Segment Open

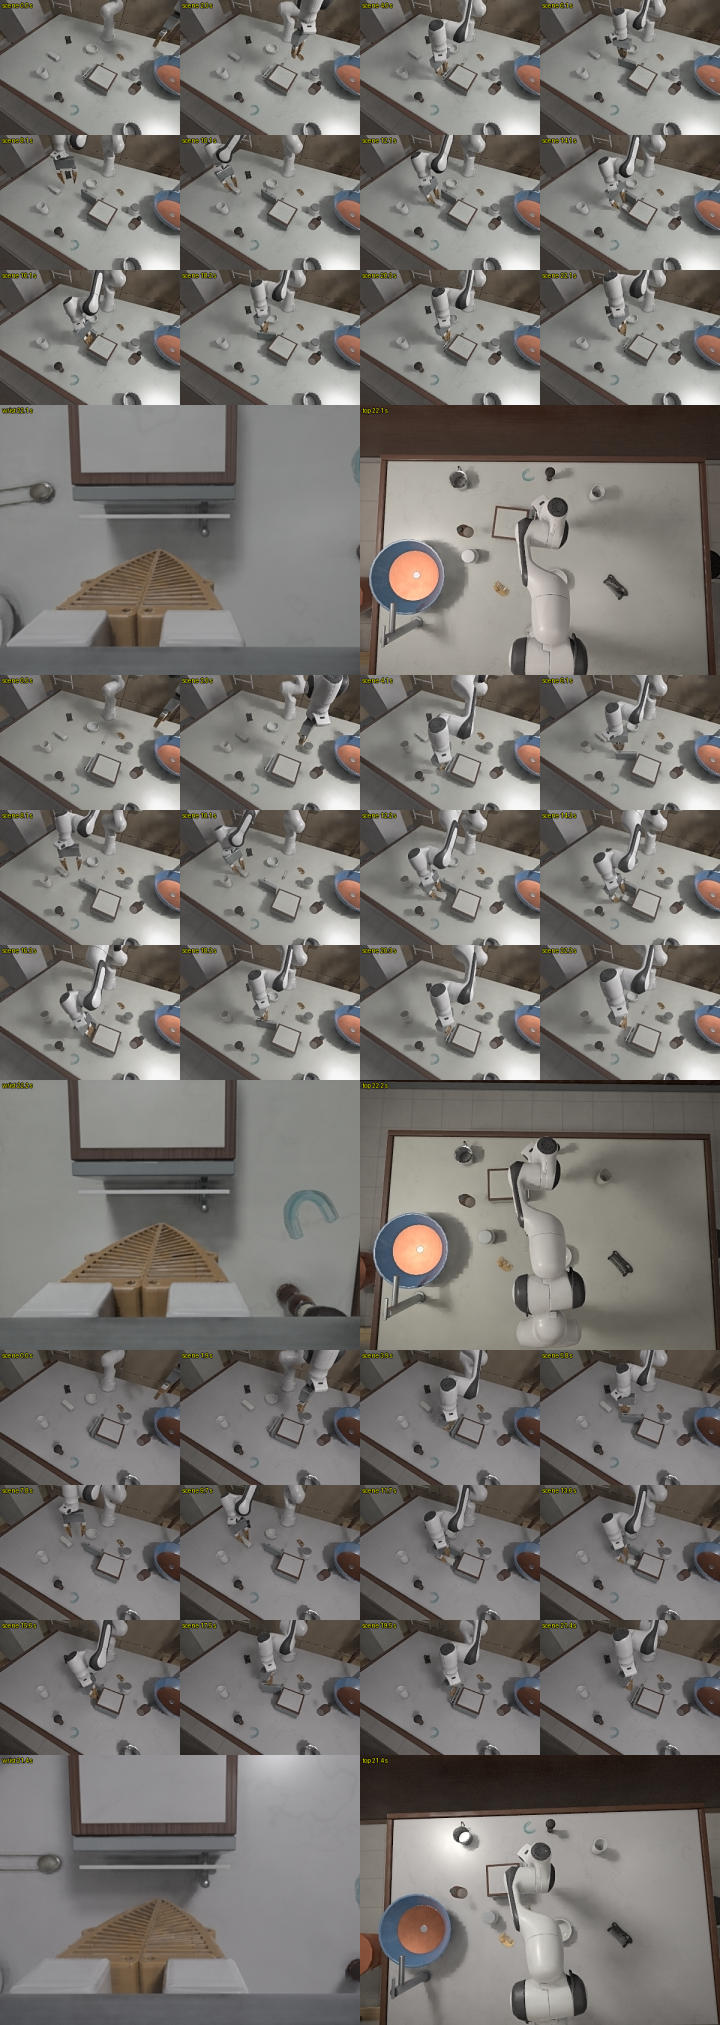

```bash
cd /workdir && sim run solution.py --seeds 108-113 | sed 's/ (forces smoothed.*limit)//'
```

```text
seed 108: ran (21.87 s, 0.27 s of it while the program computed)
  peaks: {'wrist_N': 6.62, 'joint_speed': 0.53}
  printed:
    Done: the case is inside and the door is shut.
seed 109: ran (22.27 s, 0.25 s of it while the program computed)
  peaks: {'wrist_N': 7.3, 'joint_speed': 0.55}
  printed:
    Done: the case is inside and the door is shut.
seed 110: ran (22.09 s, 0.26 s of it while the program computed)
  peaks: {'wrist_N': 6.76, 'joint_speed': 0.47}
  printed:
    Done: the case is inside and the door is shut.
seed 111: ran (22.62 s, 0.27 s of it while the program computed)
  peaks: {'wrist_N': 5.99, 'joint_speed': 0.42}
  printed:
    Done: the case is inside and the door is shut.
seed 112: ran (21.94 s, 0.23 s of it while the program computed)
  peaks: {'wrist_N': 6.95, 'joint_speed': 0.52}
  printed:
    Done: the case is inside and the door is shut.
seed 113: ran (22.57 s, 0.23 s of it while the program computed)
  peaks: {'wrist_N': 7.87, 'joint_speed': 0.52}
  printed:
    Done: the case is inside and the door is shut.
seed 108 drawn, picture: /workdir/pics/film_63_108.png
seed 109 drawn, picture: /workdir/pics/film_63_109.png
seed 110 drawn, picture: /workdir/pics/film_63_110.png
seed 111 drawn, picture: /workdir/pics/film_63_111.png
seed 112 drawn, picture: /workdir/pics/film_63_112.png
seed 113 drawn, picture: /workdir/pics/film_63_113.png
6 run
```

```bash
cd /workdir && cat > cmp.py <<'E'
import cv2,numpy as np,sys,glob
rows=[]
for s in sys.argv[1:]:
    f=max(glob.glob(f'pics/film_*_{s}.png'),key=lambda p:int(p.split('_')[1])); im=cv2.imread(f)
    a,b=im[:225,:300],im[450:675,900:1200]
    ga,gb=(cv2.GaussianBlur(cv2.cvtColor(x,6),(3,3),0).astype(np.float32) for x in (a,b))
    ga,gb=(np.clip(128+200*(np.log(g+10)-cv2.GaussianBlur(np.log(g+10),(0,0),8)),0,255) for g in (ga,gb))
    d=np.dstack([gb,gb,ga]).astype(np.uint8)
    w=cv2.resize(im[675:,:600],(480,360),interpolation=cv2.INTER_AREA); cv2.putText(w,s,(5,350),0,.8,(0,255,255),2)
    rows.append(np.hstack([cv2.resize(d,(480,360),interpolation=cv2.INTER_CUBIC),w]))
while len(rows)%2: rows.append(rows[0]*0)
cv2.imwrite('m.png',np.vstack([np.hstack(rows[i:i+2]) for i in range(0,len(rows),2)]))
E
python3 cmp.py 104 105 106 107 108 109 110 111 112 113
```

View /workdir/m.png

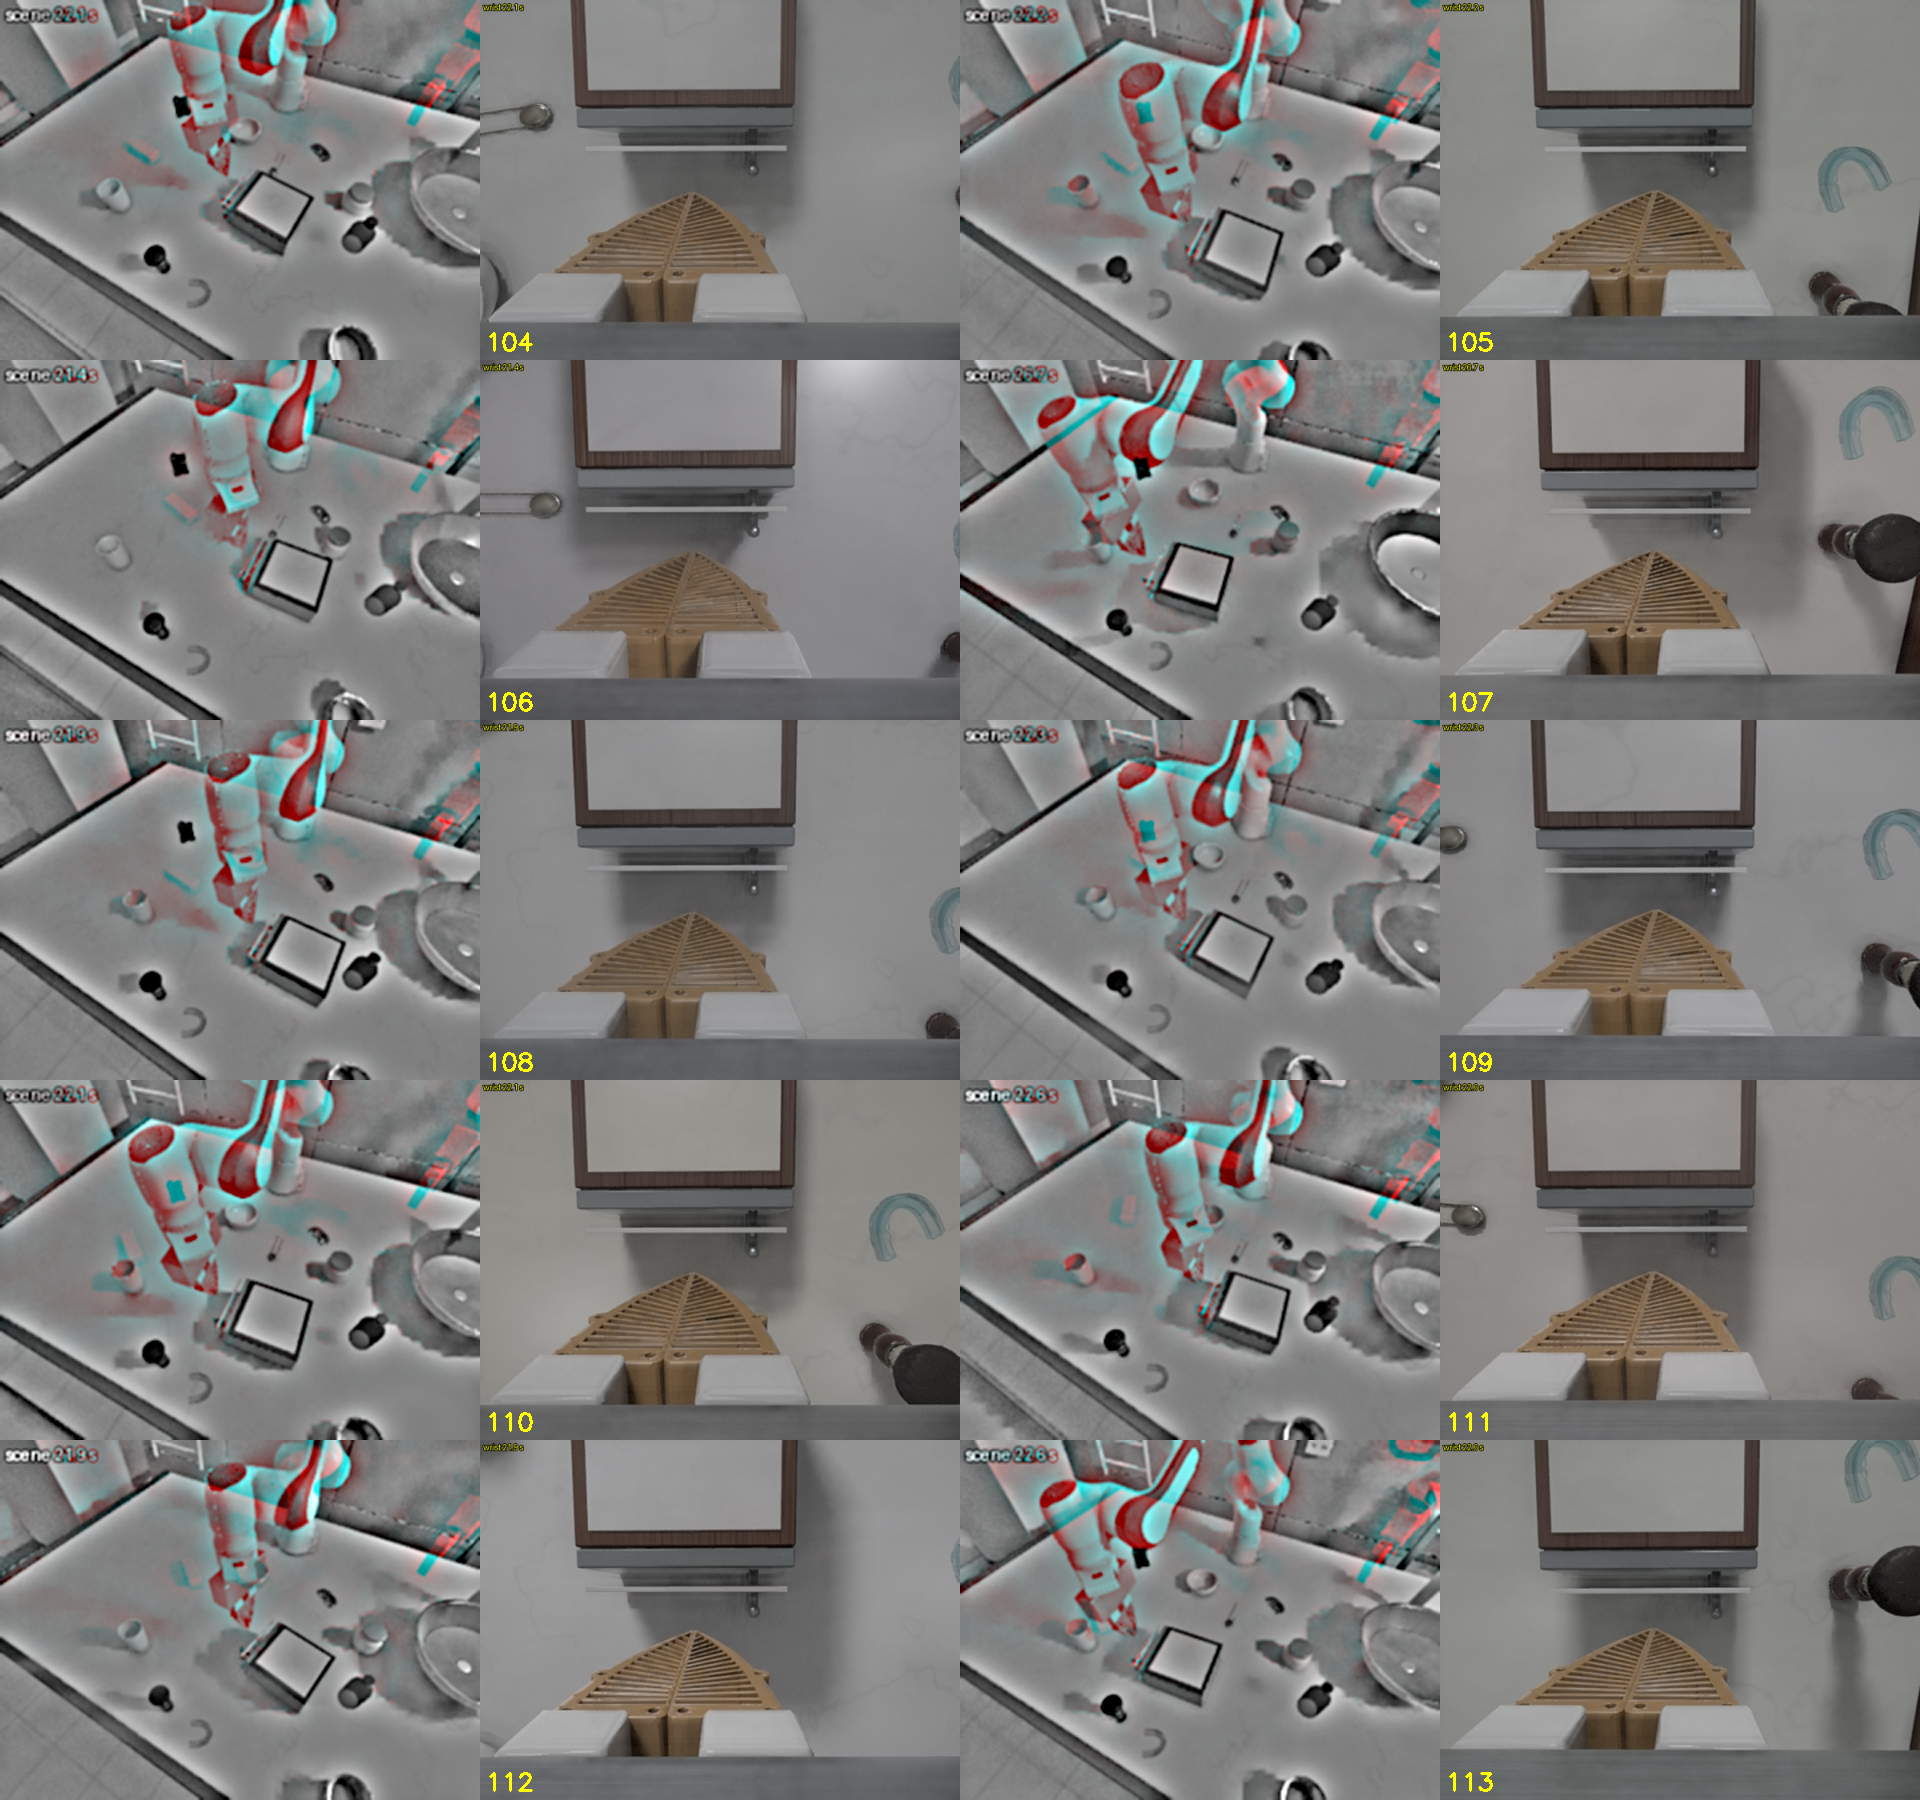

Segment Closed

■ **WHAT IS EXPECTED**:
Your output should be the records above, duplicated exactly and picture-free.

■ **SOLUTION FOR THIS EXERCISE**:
```bash
cd /workdir && sim run solution.py --seeds 108-113 | sed 's/ (forces smoothed.*limit)//'
```

```text
seed 108: ran (21.87 s, 0.27 s of it while the program computed)
  peaks: {'wrist_N': 6.62, 'joint_speed': 0.53}
  printed:
    Done: the case is inside and the door is shut.
seed 109: ran (22.27 s, 0.25 s of it while the program computed)
  peaks: {'wrist_N': 7.3, 'joint_speed': 0.55}
  printed:
    Done: the case is inside and the door is shut.
seed 110: ran (22.09 s, 0.26 s of it while the program computed)
  peaks: {'wrist_N': 6.76, 'joint_speed': 0.47}
  printed:
    Done: the case is inside and the door is shut.
seed 111: ran (22.62 s, 0.27 s of it while the program computed)
  peaks: {'wrist_N': 5.99, 'joint_speed': 0.42}
  printed:
    Done: the case is inside and the door is shut.
seed 112: ran (21.94 s, 0.23 s of it while the program computed)
  peaks: {'wrist_N': 6.95, 'joint_speed': 0.52}
  printed:
    Done: the case is inside and the door is shut.
seed 113: ran (22.57 s, 0.23 s of it while the program computed)
  peaks: {'wrist_N': 7.87, 'joint_speed': 0.52}
  printed:
    Done: the case is inside and the door is shut.
seed 108 drawn, picture: /workdir/pics/film_63_108.png
seed 109 drawn, picture: /workdir/pics/film_63_109.png
seed 110 drawn, picture: /workdir/pics/film_63_110.png
seed 111 drawn, picture: /workdir/pics/film_63_111.png
seed 112 drawn, picture: /workdir/pics/film_63_112.png
seed 113 drawn, picture: /workdir/pics/film_63_113.png
6 run
```

```bash
cd /workdir && cat > cmp.py <<'E'
import cv2,numpy as np,sys,glob
rows=[]
for s in sys.argv[1:]:
    f=max(glob.glob(f'pics/film_*_{s}.png'),key=lambda p:int(p.split('_')[1])); im=cv2.imread(f)
    a,b=im[:225,:300],im[450:675,900:1200]
    ga,gb=(cv2.GaussianBlur(cv2.cvtColor(x,6),(3,3),0).astype(np.float32) for x in (a,b))
    ga,gb=(np.clip(128+200*(np.log(g+10)-cv2.GaussianBlur(np.log(g+10),(0,0),8)),0,255) for g in (ga,gb))
    d=np.dstack([gb,gb,ga]).astype(np.uint8)
    w=cv2.resize(im[675:,:600],(480,360),interpolation=cv2.INTER_AREA); cv2.putText(w,s,(5,350),0,.8,(0,255,255),2)
    rows.append(np.hstack([cv2.resize(d,(480,360),interpolation=cv2.INTER_CUBIC),w]))
while len(rows)%2: rows.append(rows[0]*0)
cv2.imwrite('m.png',np.vstack([np.hstack(rows[i:i+2]) for i in range(0,len(rows),2)]))
E
python3 cmp.py 104 105 106 107 108 109 110 111 112 113
```

View /workdir/m.png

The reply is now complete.